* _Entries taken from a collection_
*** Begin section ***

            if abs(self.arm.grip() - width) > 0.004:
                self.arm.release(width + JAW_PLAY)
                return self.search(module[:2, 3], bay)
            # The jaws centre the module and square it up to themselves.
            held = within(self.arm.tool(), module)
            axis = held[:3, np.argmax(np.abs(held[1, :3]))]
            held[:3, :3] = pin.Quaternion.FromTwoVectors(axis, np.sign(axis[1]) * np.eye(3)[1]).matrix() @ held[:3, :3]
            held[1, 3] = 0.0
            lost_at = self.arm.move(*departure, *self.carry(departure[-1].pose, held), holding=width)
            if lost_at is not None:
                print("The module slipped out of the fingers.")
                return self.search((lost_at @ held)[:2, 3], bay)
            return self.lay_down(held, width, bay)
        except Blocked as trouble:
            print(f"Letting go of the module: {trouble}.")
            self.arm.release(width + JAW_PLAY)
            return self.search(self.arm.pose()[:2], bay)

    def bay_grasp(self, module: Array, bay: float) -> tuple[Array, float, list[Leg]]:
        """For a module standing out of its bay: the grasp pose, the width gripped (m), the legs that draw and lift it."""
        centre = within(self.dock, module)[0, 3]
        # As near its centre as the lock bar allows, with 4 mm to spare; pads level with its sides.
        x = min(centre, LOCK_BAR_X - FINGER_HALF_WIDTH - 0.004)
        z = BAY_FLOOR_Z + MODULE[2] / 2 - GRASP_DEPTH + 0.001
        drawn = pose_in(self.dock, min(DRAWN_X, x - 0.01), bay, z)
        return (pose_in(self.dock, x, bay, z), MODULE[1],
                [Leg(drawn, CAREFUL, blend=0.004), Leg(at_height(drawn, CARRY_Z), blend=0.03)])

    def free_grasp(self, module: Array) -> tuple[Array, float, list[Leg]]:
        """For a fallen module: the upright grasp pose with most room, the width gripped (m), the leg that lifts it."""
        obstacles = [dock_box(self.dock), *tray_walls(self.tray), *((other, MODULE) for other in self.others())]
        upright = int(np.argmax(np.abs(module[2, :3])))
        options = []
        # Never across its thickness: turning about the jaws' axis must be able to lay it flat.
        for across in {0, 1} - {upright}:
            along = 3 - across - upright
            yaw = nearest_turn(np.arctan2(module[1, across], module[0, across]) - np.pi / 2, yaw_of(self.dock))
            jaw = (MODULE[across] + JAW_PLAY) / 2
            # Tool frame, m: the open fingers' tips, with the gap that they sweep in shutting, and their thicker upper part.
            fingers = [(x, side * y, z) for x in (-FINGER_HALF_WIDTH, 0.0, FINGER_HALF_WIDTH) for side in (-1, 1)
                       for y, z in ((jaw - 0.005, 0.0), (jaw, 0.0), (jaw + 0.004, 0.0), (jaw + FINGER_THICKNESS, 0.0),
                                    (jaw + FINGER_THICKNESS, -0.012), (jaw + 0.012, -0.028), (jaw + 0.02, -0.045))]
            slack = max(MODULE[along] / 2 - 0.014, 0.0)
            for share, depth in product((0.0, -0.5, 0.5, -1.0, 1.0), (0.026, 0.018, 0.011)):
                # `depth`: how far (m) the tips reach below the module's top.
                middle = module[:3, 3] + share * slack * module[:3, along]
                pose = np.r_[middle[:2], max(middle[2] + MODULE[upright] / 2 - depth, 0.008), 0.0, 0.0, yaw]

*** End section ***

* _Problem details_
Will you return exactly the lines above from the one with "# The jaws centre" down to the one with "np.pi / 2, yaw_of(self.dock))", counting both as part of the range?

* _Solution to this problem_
            # The jaws centre the module and square it up to themselves.
            held = within(self.arm.tool(), module)
            axis = held[:3, np.argmax(np.abs(held[1, :3]))]
            held[:3, :3] = pin.Quaternion.FromTwoVectors(axis, np.sign(axis[1]) * np.eye(3)[1]).matrix() @ held[:3, :3]
            held[1, 3] = 0.0
            lost_at = self.arm.move(*departure, *self.carry(departure[-1].pose, held), holding=width)
            if lost_at is not None:
                print("The module slipped out of the fingers.")
                return self.search((lost_at @ held)[:2, 3], bay)
            return self.lay_down(held, width, bay)
        except Blocked as trouble:
            print(f"Letting go of the module: {trouble}.")
            self.arm.release(width + JAW_PLAY)
            return self.search(self.arm.pose()[:2], bay)

    def bay_grasp(self, module: Array, bay: float) -> tuple[Array, float, list[Leg]]:
        """For a module standing out of its bay: the grasp pose, the width gripped (m), the legs that draw and lift it."""
        centre = within(self.dock, module)[0, 3]
        # As near its centre as the lock bar allows, with 4 mm to spare; pads level with its sides.
        x = min(centre, LOCK_BAR_X - FINGER_HALF_WIDTH - 0.004)
        z = BAY_FLOOR_Z + MODULE[2] / 2 - GRASP_DEPTH + 0.001
        drawn = pose_in(self.dock, min(DRAWN_X, x - 0.01), bay, z)
        return (pose_in(self.dock, x, bay, z), MODULE[1],
                [Leg(drawn, CAREFUL, blend=0.004), Leg(at_height(drawn, CARRY_Z), blend=0.03)])

    def free_grasp(self, module: Array) -> tuple[Array, float, list[Leg]]:
        """For a fallen module: the upright grasp pose with most room, the width gripped (m), the leg that lifts it."""
        obstacles = [dock_box(self.dock), *tray_walls(self.tray), *((other, MODULE) for other in self.others())]
        upright = int(np.argmax(np.abs(module[2, :3])))
        options = []
        # Never across its thickness: turning about the jaws' axis must be able to lay it flat.
        for across in {0, 1} - {upright}:
            along = 3 - across - upright
            yaw = nearest_turn(np.arctan2(module[1, across], module[0, across]) - np.pi / 2, yaw_of(self.dock))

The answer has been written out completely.